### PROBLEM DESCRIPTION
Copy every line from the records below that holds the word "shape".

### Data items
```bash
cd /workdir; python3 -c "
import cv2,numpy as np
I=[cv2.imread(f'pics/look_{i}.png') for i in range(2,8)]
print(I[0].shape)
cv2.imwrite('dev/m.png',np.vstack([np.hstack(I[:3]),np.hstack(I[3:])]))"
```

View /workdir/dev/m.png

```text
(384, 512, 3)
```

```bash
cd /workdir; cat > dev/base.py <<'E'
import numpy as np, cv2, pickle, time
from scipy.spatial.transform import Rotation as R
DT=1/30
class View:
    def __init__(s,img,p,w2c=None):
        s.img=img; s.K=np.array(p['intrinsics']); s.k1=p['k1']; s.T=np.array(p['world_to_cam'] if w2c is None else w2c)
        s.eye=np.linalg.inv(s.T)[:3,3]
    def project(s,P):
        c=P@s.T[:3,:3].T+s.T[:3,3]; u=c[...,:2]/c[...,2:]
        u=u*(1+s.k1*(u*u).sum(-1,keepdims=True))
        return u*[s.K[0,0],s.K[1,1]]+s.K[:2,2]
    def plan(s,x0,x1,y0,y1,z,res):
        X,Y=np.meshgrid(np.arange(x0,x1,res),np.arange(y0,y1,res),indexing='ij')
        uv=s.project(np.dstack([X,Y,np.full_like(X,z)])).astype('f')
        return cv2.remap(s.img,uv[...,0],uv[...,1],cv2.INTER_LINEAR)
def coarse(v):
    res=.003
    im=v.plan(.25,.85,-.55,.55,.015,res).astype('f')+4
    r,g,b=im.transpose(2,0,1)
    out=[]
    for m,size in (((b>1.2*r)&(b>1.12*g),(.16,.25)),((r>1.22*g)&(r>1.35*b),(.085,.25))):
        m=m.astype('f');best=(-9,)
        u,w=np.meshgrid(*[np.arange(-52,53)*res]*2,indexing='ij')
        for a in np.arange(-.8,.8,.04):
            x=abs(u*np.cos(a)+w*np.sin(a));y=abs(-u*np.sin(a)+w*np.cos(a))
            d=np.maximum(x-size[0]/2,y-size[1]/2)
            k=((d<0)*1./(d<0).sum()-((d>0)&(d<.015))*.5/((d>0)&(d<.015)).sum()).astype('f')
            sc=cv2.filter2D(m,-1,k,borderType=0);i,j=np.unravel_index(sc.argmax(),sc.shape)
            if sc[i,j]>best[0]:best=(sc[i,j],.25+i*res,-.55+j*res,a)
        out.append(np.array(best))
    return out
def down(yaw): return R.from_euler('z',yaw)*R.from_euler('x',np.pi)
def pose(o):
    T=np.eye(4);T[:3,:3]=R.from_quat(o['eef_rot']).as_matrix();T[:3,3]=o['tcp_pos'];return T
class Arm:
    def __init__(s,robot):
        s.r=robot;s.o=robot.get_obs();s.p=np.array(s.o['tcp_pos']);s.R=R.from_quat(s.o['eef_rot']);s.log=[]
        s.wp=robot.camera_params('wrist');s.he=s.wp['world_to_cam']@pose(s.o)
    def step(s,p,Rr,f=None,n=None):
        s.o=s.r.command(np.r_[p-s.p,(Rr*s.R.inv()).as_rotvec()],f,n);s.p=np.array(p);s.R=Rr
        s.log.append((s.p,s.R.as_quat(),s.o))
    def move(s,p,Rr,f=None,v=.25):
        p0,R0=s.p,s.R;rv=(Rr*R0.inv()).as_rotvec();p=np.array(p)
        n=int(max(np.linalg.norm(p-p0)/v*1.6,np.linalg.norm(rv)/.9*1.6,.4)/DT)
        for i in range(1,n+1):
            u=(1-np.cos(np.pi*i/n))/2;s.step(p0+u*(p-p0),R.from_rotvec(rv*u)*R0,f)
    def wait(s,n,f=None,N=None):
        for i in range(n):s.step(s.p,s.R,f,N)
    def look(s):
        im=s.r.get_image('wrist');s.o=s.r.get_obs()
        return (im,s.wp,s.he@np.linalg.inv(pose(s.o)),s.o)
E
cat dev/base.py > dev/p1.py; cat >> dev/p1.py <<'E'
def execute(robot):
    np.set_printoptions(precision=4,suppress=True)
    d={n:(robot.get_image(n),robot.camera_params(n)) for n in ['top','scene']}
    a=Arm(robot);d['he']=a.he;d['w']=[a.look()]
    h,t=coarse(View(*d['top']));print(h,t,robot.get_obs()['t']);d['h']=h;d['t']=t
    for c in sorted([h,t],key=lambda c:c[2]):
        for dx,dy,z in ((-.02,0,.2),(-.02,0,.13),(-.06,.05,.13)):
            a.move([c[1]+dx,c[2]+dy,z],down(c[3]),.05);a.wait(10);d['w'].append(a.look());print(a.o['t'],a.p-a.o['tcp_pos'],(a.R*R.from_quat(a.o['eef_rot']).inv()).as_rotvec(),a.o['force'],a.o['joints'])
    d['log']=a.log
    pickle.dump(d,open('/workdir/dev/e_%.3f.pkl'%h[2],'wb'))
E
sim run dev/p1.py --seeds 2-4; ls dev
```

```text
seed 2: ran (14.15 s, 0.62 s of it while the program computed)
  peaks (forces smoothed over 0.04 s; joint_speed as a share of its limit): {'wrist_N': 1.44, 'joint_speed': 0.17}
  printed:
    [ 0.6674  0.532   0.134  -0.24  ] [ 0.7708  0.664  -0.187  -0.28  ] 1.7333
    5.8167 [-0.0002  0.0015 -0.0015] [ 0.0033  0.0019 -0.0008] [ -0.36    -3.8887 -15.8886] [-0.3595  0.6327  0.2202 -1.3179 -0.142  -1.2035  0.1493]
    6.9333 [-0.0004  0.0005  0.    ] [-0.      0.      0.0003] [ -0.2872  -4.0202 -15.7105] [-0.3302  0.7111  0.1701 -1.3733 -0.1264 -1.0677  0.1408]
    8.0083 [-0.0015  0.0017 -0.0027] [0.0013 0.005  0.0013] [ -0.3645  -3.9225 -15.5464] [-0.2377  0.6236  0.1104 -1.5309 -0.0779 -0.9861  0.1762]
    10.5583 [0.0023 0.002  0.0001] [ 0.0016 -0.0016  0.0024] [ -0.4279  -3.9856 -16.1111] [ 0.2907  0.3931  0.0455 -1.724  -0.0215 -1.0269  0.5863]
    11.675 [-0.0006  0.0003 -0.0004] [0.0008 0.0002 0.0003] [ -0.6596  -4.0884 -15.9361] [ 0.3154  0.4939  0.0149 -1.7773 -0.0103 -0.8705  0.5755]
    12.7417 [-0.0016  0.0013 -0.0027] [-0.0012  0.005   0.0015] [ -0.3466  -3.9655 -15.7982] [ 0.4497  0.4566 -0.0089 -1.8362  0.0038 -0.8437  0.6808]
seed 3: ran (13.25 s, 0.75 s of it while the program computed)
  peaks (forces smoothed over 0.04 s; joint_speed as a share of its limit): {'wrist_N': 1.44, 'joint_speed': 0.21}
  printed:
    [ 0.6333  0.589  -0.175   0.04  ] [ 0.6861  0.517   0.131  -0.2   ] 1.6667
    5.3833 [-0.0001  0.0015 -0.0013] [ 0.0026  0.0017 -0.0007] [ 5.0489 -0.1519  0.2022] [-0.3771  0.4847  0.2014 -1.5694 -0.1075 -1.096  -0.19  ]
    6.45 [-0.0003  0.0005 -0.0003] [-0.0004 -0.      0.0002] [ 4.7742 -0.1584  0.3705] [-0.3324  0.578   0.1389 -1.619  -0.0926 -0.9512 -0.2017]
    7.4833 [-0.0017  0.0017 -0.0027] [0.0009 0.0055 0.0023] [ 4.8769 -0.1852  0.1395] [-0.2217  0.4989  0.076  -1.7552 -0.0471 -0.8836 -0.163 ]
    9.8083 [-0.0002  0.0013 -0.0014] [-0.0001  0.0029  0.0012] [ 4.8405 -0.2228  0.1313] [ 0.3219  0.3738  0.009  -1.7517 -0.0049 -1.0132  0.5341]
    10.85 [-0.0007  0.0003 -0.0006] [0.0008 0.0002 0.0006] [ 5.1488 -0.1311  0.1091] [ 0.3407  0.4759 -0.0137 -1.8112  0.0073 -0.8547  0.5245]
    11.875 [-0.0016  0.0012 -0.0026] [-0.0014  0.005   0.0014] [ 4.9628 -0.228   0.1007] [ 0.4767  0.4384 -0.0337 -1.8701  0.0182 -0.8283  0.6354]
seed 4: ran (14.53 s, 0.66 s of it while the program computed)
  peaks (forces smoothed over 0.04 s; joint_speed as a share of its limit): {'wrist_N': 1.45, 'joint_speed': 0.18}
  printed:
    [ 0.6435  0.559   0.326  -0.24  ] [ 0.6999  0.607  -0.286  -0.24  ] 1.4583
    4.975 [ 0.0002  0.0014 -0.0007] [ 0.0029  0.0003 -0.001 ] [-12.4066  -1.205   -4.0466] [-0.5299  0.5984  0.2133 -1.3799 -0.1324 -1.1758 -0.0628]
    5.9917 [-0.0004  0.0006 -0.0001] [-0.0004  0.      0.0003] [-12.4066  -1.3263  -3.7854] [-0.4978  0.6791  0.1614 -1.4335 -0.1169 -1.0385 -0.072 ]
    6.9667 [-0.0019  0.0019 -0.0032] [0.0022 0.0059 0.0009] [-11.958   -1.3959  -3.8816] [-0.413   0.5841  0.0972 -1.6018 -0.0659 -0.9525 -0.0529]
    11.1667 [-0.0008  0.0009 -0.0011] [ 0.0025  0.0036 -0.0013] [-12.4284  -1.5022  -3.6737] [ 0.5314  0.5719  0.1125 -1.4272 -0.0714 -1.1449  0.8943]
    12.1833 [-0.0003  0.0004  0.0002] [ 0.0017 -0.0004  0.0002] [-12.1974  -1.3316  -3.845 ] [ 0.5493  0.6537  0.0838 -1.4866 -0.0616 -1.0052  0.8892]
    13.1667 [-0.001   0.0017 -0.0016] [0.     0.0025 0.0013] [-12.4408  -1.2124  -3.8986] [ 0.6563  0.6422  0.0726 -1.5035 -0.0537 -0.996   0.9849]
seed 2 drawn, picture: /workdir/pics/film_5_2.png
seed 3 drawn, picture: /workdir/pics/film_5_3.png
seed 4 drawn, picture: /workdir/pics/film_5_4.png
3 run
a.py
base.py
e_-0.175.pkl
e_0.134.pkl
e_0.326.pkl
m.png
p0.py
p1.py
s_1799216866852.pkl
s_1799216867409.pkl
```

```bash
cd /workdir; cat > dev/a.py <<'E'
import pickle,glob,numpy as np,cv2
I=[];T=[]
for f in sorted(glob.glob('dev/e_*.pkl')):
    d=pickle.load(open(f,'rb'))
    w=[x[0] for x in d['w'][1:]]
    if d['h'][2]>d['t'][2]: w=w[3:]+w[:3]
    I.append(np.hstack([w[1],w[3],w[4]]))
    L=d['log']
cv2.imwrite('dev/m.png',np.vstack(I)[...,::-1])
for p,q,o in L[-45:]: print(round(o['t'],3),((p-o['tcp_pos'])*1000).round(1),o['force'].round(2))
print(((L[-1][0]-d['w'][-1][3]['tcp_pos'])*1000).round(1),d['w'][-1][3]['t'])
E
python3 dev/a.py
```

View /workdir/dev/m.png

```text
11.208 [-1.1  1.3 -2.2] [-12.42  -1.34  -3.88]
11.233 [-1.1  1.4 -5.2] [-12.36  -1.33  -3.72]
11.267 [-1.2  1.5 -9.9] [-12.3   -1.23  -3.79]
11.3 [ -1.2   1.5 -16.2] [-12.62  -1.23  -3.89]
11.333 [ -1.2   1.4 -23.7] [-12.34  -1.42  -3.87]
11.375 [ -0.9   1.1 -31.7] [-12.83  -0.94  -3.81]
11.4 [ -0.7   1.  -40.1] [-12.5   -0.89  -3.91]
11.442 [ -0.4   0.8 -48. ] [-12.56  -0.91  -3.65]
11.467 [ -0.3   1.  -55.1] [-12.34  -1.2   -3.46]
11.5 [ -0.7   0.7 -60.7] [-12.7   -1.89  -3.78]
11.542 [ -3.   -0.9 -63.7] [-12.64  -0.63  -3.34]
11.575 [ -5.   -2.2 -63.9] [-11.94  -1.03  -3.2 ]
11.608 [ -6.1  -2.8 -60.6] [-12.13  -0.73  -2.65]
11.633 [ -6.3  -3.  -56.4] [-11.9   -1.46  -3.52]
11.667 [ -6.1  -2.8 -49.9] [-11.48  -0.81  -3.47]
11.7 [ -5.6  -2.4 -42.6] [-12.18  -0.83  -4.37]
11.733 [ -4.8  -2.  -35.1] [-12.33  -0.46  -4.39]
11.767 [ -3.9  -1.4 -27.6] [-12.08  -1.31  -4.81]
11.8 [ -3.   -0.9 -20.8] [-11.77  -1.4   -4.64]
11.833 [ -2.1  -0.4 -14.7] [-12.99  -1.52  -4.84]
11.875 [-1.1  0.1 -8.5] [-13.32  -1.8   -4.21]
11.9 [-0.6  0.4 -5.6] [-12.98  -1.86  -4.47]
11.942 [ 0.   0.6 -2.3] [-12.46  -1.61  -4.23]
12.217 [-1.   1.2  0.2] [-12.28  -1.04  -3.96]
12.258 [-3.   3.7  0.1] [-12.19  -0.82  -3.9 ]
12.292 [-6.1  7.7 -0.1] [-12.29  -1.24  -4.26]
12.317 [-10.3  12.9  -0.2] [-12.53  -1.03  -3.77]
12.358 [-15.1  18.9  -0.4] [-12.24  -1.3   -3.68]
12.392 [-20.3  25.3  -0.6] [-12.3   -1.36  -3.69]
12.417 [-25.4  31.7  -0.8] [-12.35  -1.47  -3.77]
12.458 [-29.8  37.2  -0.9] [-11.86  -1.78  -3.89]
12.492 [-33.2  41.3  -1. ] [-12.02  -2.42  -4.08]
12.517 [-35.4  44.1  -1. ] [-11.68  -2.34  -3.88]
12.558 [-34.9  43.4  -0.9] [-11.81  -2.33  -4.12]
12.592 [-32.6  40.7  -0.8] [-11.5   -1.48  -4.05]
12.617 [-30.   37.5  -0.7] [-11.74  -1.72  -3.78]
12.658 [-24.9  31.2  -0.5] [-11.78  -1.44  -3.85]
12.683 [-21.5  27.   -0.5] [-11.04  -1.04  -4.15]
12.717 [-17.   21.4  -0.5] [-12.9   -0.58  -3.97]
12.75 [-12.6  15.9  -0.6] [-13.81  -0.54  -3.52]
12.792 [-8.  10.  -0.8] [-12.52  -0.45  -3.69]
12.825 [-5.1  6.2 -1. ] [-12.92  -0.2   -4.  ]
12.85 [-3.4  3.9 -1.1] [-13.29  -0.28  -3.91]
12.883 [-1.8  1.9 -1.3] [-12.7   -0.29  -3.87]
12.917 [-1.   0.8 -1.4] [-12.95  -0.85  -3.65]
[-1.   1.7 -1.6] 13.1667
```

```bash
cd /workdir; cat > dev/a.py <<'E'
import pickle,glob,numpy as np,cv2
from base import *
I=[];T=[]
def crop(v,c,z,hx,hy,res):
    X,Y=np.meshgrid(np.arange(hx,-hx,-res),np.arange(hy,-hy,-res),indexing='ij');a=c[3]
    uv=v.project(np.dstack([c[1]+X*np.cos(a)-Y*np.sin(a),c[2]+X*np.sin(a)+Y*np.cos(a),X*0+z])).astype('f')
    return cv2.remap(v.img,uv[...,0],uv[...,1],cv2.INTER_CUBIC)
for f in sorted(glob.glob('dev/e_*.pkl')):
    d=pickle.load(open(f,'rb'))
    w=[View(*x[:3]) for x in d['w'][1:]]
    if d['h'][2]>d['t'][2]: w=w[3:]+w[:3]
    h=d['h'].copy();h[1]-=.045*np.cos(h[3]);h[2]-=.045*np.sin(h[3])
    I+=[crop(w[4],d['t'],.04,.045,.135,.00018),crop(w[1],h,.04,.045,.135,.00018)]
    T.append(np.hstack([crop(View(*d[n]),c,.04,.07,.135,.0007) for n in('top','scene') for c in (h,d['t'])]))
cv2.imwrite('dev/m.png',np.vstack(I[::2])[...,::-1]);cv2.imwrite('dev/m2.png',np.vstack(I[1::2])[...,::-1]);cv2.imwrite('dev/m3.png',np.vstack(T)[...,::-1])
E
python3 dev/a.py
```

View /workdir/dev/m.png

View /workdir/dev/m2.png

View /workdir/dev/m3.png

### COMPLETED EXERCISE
print(I[0].shape)
            sc=cv2.filter2D(m,-1,k,borderType=0);i,j=np.unravel_index(sc.argmax(),sc.shape)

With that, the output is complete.